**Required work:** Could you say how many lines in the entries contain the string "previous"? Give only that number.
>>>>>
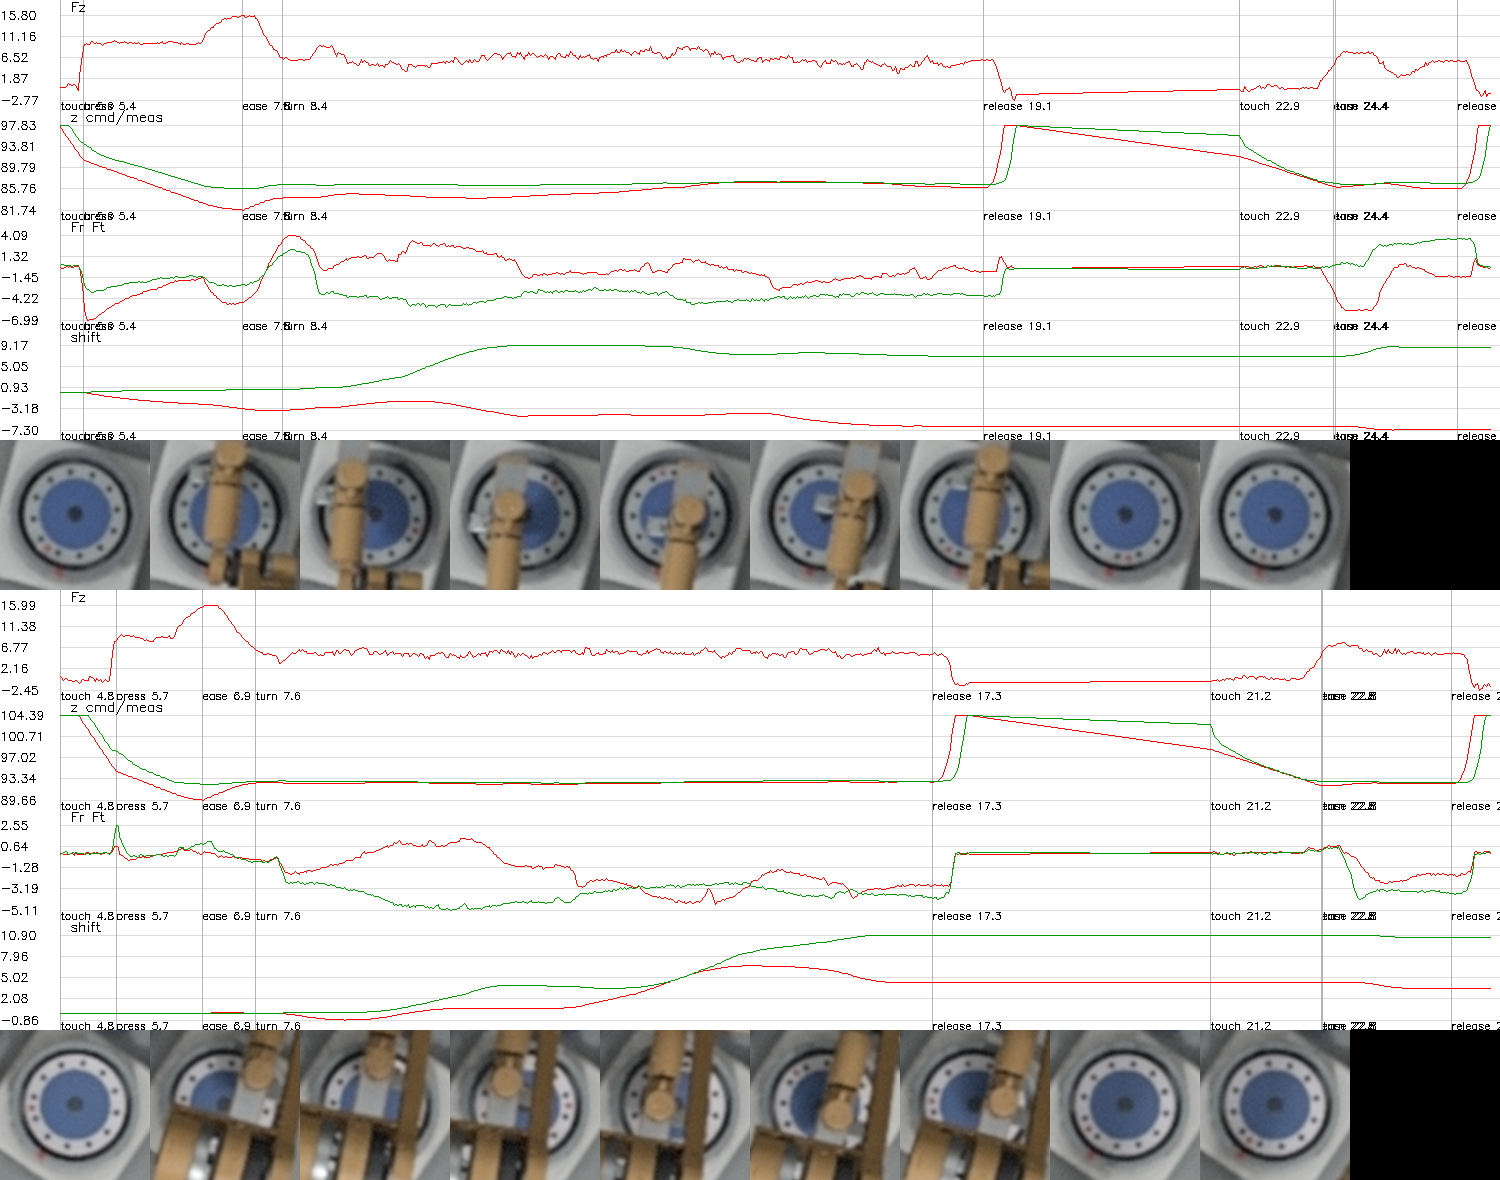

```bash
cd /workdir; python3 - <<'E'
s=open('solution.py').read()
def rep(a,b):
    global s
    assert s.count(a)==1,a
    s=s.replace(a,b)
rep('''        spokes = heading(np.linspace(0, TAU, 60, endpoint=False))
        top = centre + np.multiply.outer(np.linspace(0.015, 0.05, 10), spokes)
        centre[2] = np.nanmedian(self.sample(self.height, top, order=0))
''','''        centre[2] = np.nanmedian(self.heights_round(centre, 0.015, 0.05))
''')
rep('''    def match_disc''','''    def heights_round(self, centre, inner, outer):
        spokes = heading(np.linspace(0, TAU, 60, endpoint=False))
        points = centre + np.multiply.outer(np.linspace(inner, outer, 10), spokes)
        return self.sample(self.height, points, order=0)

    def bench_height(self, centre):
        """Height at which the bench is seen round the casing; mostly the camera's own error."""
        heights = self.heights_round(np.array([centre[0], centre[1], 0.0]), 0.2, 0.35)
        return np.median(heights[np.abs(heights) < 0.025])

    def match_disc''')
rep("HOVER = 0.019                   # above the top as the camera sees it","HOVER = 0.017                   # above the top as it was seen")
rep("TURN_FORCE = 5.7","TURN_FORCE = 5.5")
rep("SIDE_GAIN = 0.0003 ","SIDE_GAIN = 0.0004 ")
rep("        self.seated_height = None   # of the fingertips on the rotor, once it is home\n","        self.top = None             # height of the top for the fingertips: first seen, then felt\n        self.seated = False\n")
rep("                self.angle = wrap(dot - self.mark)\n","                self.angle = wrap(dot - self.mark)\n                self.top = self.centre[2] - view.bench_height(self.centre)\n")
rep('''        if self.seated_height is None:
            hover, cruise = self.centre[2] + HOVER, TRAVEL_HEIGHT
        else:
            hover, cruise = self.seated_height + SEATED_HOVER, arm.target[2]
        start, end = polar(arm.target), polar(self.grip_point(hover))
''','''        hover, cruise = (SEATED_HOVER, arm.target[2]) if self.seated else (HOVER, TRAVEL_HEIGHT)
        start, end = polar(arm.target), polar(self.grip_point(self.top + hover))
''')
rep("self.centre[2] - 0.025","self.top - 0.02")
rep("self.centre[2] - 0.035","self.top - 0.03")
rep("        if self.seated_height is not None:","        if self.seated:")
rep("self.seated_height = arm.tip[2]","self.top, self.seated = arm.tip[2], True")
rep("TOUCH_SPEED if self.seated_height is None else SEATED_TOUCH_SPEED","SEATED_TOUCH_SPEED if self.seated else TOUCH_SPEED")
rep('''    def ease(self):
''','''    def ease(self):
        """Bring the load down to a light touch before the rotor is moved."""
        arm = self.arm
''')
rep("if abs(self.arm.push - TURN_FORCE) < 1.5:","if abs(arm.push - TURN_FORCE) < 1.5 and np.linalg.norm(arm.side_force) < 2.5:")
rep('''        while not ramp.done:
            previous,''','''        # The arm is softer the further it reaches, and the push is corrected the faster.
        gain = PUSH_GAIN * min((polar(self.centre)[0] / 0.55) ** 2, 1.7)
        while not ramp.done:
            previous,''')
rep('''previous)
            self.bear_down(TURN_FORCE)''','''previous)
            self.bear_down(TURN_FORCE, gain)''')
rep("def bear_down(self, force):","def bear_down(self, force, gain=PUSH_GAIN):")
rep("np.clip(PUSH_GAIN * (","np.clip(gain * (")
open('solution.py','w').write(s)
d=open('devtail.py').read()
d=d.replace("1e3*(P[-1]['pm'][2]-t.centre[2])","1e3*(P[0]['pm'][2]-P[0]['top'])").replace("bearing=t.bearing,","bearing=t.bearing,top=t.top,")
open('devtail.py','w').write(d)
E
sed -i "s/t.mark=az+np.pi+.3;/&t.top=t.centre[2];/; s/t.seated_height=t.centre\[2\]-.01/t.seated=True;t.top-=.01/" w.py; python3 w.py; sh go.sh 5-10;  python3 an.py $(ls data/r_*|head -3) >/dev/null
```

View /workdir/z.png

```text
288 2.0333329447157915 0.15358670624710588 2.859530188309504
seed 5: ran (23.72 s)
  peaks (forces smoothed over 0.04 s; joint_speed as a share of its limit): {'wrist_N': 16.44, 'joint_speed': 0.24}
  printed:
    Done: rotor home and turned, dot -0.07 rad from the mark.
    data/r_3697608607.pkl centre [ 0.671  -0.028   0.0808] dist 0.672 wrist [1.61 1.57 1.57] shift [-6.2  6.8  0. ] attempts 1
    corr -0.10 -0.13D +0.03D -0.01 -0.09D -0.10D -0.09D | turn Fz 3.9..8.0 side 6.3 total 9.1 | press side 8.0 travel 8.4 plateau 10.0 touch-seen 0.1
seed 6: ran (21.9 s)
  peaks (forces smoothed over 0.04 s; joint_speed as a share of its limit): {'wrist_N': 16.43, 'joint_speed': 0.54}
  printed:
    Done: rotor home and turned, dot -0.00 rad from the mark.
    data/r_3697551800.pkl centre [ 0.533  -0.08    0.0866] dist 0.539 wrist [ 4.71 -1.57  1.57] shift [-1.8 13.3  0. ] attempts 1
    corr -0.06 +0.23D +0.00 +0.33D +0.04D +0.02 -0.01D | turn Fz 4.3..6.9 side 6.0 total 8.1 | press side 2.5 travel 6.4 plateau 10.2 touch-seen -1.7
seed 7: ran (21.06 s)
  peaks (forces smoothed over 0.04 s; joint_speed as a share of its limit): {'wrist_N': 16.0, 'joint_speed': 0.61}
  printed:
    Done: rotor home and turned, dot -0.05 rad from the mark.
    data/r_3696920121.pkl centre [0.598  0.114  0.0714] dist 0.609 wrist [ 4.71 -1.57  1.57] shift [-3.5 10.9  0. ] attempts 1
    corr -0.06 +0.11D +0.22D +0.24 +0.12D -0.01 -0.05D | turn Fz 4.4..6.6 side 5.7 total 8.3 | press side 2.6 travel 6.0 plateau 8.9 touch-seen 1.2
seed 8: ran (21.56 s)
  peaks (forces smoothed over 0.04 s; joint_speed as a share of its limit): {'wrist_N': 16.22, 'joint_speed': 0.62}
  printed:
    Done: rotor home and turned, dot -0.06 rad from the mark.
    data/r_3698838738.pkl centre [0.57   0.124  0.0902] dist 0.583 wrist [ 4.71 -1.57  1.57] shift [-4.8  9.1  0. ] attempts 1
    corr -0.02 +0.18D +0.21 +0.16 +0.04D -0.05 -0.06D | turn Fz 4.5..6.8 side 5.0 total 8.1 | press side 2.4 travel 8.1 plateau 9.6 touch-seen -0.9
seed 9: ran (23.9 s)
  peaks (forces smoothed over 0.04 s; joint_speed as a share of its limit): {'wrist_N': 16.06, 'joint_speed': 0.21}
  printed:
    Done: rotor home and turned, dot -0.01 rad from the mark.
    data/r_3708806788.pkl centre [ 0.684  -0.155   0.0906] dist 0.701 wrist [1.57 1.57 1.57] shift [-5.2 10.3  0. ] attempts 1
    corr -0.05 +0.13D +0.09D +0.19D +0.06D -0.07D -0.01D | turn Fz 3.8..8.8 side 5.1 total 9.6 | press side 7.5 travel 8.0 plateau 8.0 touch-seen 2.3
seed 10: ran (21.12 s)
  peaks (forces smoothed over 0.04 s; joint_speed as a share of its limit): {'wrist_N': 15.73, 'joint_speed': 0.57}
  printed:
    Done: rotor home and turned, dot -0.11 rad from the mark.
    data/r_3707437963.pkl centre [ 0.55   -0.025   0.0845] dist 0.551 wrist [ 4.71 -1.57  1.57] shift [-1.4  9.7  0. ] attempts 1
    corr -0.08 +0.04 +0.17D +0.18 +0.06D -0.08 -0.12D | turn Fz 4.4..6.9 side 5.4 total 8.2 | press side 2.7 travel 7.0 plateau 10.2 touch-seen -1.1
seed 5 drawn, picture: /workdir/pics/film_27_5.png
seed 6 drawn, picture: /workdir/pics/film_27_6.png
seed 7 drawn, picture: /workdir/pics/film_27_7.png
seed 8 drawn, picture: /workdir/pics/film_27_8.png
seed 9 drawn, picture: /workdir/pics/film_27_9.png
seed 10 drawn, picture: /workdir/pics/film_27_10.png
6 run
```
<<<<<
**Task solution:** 4